Overall, Gascon observes at least three areas of growth in the FX algo space. The first is in order placement optimisation, where clients can set-up the overall expectation of algo behaviour and the algos will attempt to optimise placement given the conditions and boundaries set. A good example of this in the JPMorgan offering is DNA, he adds, which uses cutting edge machine learning techniques, including reinforcement learning and neural networks. The second area would be providing optionality to clients on algos to use before, or during, the execution based on their trading patterns and profile. “The final and last step in terms of technology opportunity might be some sort of autopilot which would take care of the execution given a very high level instruction with few restrictions,” predicts Gascon.

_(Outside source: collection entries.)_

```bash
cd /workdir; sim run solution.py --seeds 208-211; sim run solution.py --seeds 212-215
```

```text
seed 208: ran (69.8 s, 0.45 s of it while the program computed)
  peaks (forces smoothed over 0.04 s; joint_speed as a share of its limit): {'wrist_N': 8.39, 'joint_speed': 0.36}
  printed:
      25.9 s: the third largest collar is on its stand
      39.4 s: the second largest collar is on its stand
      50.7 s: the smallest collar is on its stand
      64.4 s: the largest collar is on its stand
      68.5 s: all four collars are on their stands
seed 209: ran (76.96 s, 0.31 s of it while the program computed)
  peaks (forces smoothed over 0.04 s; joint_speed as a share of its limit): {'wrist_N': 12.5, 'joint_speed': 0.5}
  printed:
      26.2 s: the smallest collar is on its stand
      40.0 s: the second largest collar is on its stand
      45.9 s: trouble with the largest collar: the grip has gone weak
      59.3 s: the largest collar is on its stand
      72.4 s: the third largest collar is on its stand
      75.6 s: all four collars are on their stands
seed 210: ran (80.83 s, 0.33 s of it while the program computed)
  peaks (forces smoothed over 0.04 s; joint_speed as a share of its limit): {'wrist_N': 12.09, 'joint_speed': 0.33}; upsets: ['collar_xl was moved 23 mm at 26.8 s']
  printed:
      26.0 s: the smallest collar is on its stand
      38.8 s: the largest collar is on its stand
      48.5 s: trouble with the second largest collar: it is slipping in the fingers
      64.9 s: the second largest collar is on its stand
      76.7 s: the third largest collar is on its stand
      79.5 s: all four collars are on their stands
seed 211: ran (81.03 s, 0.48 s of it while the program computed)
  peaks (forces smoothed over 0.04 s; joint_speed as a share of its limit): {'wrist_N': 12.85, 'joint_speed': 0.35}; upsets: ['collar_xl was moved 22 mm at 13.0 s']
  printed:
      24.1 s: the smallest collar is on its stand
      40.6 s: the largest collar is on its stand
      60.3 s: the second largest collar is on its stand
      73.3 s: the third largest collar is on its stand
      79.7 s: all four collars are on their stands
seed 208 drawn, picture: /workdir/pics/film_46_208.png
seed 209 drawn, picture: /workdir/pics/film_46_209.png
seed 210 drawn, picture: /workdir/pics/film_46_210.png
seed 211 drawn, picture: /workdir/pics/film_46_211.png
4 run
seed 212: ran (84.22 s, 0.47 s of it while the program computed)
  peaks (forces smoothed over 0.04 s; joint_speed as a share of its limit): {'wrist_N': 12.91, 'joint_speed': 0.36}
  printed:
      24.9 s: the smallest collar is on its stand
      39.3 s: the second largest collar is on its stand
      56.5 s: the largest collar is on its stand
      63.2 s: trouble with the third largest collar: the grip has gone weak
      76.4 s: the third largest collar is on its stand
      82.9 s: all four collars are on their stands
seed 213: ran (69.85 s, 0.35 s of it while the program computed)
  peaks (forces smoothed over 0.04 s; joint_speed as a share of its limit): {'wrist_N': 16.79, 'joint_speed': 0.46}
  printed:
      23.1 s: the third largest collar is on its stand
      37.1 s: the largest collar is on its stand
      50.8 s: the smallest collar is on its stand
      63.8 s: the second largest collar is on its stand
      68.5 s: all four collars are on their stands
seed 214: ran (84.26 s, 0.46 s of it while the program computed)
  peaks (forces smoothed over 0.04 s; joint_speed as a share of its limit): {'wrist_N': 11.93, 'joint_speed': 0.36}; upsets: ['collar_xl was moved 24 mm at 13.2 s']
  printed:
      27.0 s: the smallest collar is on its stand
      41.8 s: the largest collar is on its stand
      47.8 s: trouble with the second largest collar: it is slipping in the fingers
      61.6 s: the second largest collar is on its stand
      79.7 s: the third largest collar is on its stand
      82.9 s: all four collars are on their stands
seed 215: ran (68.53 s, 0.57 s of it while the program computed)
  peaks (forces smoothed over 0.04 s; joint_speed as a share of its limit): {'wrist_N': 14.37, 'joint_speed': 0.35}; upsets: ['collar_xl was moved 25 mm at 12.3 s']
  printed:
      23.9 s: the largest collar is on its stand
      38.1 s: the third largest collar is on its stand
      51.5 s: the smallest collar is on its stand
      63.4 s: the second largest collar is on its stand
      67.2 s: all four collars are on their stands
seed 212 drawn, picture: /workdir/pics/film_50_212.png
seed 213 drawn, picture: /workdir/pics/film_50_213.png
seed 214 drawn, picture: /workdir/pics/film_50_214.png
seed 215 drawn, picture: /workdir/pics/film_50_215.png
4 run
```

Encouraging further adoption
In addition, the trouble with some of the deep learning approaches to AI in trading is the need for consistency with very few errors. So if an AI decides to take a very different course of action to the intent of the user, then this may or may not be perceived well, explains Appleton. “However, that being said, using AI in subroutines that have very specific goals is definitely happening,” he adds. More importantly, according to Appleton there are areas where clients want the traditional FX relationship and where that is working, banks such as Crédit Agricole CIB see no need to change it. “In other areas we are finding there are still clients that can make significant cost and time savings by switching to using algos. This is mostly an education exercise with the client - once they have done a few simple executions, TWAP for example, and been over the TCA, they start to experiment on their own,” he says.
Looking ahead, he expects to see more smaller banks white-labelling the solutions with bigger partner banks where there is client demand for algos but not the appetite to build a standalone execution desk. “We will also see more corporates using algos as they become comfortable executing large tickets sizes with a general uptick in overall volume,” he adds: “In terms of products, we will see more banks marketing AI features and real time diagnostics.” Deutsche Bank also says it takes pride in working closely with its clients in order to ensure they understand the direct and indirect costs of FX execution and other products. “Thanks to the Market Colour app, clients are able to see the tool in action for themselves and are able to see how it works,” explains Nuti. “The functionality in the app demonstrates how the product is designed to save them money on average.”
The bank also provides extensive training on how the tool works so clients feel comfortable using the platform and that they are well supported, which Nuti expects will only further support and encourage greater algo usage going forward. “FX algo trading will continue to be an integral part of a client execution suite,” he predicts. “I envisage continued growth in this space as more investors realise the advantages and this will help ensure that algos remain a core offering in our product line up.”
Meanwhile whilst Commerzbank is developing new algorithmic solutions for both its house and client businesses, at a macro level however, Congdon notes that the market is fluid and clients need to be aware of the impact of new regulation on the market. For example, increased NDF clearing may have an impact on liquidity provision and ultimately the cost of execution.